The purpose of the switch is to disable the drop-out
compensation circuit, called DOC, in the VCR so it will not interfere with the
playback of the PCM recorded digital signal. (The switch has no effect during
recording.) The DOC circuitry was improved in later design Betas so with the switch
was done away with. Also, improvements in tape manufacturing removed a lot of
the drop-out imperfection encountered in earlier tapes.
Q:
I recently purchased a Navco 2500 Beta VCR at auction but I can't get it to play
any of my tapes correctly. Is it defective? (Q#87)
A: Most likely not. The Navco 2500 will not properly play back tapes recorded
on other machines at the BII speed and it can't playback BIII at all. This is
because it is a time-lapse recorder that was designed and manufactured for surveillance
work. It uses the Beta format and tapes for recording but is not actually a Beta
recorder. It will record and play back in Beta II (called real time) but that
is not it's specialty. It's primary function is to record lots of video information
over long periods of time, and then play them back when necessary. A closer look
at this interesting application of the Beta format should answer a lot of questions.
To know more click here.
Q:
I have some tapes that are moldy inside. Can I still play them in my Betamax?
(Q#88)
A: Mold is a living organism that can float in the air and take root on almost
anything, provided a little moisture is present. One of the places it likes best
is where there is a good source of food, usually something organic that it can
digest. The plastics present in the Beta cassette (the shell, reels, film backing
and the adhesive binders) are organic polymers that make an excellent dinner for
a variety of enterprising mold types. Since the video tape binder and film is
the softest of the materials available, this is usually where it takes up residence.

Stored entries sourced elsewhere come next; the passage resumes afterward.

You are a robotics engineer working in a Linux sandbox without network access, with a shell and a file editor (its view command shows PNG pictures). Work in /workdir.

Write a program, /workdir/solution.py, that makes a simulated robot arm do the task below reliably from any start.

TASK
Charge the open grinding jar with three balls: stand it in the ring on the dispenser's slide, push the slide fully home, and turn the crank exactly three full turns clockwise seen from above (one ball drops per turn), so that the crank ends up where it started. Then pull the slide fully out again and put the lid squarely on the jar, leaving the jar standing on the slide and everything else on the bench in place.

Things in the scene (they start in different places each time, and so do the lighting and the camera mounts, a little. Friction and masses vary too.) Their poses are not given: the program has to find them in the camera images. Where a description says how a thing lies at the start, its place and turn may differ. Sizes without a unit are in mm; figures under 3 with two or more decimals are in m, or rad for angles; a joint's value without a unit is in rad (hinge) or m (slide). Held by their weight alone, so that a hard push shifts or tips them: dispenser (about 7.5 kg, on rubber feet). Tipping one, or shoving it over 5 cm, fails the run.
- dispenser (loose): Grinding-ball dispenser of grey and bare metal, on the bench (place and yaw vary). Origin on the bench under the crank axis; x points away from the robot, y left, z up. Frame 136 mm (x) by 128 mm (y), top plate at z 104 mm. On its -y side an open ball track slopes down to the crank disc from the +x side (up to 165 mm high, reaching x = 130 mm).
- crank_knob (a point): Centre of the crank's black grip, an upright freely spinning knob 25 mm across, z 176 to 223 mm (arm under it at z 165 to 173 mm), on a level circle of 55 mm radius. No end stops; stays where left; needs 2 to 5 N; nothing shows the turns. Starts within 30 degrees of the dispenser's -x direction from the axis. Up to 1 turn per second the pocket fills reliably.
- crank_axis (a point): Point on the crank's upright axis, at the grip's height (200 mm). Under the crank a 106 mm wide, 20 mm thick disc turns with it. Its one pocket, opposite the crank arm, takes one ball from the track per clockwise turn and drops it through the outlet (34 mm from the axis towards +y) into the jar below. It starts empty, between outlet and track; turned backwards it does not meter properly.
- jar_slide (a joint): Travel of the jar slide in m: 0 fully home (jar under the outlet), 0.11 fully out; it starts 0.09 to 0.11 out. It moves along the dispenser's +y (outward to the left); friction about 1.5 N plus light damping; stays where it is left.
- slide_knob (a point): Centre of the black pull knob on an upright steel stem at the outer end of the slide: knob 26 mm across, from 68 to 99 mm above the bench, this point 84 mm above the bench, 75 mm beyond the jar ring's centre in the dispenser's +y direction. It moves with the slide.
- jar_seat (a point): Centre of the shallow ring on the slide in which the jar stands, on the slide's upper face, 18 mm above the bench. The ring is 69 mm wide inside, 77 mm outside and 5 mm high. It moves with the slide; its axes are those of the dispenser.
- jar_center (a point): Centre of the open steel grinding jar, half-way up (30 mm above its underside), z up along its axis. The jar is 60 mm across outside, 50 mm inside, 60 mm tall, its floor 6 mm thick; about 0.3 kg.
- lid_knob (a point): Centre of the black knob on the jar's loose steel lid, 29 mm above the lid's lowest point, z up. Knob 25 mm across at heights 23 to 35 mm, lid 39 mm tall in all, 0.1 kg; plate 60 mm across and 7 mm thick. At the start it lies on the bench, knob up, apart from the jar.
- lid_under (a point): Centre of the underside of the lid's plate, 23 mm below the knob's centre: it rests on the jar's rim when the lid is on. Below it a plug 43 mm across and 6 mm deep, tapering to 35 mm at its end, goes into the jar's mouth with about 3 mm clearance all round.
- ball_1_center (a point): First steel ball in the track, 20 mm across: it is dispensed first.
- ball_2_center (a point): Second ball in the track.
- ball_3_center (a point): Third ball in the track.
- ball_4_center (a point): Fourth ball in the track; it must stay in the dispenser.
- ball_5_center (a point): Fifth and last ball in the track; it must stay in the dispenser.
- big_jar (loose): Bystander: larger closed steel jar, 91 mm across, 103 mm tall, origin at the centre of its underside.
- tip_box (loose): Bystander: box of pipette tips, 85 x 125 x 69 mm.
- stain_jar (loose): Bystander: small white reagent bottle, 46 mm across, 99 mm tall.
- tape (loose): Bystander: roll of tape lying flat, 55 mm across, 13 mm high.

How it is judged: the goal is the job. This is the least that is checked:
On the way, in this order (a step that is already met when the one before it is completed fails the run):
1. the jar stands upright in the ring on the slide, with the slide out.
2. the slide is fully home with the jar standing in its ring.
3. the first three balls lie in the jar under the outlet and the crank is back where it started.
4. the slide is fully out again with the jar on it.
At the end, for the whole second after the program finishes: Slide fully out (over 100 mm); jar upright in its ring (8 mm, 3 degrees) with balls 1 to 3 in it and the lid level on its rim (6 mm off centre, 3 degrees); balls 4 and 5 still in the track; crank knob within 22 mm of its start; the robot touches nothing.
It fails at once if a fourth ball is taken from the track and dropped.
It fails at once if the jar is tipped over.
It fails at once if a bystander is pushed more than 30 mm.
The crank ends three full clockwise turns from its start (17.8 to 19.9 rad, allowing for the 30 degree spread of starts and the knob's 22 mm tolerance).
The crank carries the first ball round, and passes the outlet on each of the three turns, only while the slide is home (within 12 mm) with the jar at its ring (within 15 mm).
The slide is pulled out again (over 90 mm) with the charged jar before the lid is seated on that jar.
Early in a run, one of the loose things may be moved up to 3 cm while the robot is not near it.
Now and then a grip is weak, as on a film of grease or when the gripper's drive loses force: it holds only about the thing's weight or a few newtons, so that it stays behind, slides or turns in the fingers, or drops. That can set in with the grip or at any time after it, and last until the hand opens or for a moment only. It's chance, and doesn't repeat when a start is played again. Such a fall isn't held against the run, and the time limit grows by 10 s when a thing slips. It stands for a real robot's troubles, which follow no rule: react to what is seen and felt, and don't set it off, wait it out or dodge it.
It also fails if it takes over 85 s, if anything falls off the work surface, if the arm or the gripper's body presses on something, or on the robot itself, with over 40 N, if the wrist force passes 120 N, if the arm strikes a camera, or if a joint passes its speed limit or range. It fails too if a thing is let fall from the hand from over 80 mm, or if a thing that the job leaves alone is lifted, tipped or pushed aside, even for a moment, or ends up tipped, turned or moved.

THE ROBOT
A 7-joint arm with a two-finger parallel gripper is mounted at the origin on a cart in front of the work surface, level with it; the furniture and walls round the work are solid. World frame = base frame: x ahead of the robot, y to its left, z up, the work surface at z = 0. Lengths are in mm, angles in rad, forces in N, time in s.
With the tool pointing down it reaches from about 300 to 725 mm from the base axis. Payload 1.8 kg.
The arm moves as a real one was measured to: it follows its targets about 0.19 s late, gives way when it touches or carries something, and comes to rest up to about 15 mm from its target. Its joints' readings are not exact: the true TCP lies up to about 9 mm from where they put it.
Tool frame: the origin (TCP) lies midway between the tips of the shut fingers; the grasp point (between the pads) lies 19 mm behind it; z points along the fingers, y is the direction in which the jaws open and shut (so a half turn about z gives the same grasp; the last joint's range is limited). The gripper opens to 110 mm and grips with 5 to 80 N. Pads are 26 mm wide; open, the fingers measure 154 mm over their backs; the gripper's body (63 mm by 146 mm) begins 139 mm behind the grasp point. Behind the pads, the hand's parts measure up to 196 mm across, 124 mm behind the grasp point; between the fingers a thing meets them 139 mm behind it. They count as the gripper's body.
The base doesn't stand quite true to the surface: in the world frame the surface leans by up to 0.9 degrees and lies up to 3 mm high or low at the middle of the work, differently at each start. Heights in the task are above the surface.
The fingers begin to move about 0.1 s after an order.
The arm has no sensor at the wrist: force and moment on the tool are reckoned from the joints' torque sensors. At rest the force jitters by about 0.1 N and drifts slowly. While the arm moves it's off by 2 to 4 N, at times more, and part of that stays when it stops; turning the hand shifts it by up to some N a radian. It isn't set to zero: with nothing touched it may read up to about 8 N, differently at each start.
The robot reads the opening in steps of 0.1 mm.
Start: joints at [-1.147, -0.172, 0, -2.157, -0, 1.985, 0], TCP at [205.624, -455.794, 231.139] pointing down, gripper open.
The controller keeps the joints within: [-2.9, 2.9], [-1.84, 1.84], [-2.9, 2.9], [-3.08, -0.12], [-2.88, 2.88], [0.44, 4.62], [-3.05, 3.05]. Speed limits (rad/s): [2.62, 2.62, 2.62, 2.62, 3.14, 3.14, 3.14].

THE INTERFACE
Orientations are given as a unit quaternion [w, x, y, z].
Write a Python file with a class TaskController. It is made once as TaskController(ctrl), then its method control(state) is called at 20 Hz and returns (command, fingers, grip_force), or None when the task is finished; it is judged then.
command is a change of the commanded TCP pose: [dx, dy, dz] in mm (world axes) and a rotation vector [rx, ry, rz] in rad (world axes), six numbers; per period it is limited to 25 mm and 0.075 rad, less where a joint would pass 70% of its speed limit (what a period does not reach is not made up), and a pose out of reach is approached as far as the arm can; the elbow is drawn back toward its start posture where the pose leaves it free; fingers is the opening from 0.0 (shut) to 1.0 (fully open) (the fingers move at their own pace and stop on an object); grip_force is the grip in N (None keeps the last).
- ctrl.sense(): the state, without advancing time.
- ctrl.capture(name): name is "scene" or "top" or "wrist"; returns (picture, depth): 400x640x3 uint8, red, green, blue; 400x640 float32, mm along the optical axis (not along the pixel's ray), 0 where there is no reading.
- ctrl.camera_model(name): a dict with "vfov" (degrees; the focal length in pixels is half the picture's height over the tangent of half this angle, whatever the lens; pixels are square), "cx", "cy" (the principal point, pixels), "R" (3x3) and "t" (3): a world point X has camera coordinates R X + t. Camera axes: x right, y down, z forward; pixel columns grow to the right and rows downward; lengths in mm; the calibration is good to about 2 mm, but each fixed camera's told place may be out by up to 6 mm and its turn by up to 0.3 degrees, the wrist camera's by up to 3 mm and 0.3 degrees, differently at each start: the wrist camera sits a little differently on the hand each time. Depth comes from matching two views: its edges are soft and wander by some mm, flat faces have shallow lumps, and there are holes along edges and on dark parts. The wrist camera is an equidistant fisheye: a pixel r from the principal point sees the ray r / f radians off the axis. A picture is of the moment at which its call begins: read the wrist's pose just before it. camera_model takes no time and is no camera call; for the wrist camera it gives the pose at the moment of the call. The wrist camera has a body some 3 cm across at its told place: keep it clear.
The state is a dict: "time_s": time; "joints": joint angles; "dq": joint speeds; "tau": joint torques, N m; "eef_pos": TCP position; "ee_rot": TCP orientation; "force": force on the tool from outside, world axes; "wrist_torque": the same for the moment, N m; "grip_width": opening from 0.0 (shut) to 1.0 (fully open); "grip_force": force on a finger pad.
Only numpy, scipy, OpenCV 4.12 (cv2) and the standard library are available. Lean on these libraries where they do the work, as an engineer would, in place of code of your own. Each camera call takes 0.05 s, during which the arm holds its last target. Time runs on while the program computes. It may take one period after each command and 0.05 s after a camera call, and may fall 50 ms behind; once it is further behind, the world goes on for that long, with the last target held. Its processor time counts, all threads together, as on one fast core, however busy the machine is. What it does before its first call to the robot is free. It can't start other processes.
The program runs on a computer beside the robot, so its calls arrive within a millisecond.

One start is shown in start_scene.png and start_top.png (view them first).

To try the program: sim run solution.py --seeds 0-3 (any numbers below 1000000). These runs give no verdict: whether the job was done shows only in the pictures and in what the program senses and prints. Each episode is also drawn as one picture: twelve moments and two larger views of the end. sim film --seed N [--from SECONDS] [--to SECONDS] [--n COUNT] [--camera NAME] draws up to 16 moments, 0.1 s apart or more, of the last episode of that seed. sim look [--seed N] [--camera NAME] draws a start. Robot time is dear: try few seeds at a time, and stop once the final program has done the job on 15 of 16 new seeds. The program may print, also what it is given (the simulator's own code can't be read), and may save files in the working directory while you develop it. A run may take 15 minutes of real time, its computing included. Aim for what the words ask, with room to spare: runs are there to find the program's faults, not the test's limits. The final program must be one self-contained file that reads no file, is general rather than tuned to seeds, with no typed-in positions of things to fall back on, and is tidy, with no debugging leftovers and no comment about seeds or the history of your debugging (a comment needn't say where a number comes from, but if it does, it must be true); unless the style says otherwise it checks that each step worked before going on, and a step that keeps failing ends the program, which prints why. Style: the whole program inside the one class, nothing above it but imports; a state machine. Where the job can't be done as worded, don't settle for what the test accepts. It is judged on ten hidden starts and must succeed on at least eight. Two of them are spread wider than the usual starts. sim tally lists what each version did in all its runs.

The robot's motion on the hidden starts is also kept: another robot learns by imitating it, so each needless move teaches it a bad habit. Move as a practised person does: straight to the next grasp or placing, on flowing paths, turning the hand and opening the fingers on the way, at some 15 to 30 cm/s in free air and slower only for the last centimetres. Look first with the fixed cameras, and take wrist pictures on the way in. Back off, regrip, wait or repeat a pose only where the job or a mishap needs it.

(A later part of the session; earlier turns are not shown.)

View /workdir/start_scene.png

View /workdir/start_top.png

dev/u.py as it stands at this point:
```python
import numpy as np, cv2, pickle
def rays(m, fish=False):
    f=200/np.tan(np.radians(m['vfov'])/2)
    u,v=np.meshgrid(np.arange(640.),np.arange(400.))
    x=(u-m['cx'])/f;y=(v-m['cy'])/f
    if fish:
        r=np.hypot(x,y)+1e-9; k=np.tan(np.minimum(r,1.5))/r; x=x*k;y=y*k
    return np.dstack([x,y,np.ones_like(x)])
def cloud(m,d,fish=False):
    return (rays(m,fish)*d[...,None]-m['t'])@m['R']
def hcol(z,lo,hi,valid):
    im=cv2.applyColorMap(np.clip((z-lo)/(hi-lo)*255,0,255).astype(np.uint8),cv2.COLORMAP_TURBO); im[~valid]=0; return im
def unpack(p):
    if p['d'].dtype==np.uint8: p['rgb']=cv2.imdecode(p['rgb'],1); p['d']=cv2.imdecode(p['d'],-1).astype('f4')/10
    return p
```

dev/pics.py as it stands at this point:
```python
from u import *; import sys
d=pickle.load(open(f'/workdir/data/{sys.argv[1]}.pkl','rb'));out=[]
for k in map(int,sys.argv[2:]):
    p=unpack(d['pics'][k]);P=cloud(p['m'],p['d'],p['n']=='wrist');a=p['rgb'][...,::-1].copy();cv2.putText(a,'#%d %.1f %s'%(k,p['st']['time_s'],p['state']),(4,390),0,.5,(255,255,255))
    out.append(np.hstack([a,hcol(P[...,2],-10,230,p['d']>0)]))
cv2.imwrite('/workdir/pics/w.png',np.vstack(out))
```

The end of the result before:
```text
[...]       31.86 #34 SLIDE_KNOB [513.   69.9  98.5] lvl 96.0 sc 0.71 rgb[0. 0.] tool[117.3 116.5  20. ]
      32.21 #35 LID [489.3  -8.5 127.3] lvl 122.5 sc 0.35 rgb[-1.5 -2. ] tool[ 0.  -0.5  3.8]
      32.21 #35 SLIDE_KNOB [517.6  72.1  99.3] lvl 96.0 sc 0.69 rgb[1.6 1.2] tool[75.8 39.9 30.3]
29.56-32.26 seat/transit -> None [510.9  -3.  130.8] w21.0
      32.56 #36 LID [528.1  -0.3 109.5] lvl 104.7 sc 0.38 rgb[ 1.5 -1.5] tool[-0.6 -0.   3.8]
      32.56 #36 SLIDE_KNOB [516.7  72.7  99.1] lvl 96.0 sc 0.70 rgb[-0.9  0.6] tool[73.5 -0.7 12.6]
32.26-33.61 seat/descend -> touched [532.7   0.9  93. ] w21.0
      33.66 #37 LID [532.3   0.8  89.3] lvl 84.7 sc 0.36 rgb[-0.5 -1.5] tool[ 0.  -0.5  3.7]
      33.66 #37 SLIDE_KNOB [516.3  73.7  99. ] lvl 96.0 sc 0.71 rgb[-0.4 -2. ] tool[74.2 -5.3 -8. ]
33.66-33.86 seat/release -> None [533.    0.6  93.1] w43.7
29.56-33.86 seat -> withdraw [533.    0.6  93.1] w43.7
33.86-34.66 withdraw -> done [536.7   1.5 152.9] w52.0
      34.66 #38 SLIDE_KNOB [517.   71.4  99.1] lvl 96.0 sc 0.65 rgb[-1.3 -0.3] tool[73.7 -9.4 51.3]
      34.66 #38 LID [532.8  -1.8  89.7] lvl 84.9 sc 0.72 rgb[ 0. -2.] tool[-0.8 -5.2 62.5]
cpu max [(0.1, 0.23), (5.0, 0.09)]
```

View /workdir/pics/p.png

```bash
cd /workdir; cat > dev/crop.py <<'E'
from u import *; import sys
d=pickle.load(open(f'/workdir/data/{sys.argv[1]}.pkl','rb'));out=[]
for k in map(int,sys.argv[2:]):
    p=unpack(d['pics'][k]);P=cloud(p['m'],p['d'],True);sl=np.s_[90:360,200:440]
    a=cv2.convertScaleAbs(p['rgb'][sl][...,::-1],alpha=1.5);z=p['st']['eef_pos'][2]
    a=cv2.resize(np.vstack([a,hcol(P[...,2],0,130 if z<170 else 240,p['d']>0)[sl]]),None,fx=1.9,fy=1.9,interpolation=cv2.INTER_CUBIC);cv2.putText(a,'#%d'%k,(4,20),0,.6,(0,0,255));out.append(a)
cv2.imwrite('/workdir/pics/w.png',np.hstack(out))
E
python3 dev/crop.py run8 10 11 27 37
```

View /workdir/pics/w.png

Most often the mold is either white, dark blue-green or light brown in color.
Click here
to see several examples of cassettes under attack. Mold is a special plant with
a root system that penetrates the organic material and by using special enzymes
breaks it down into food that the plant can live on. The iron or chrome oxide
particles that hold the actual recording information are harder to digest so they
are usually left behind. If you attempt to play these tapes in this condition
there is a good chance that particles will come loose or the tape will separate
and remain inside your machine. So whether you attempt to play them is a matter
of degree of decomposition and importance. If the mold is very slight, the tapes
may play with no noticeable side effects. But if its bad you may coat the inside
of your unit with plant material, oxide and degraded tape film. How important
are the tapes you want to play and how bad do you want to see them? If it's a
one time thing and your dubbing them over to some good tapes, then it may be worth
it, but expect the picture to be degraded in quality. Also, be prepared to get
your Beta professionally cleaned when you complete you mission.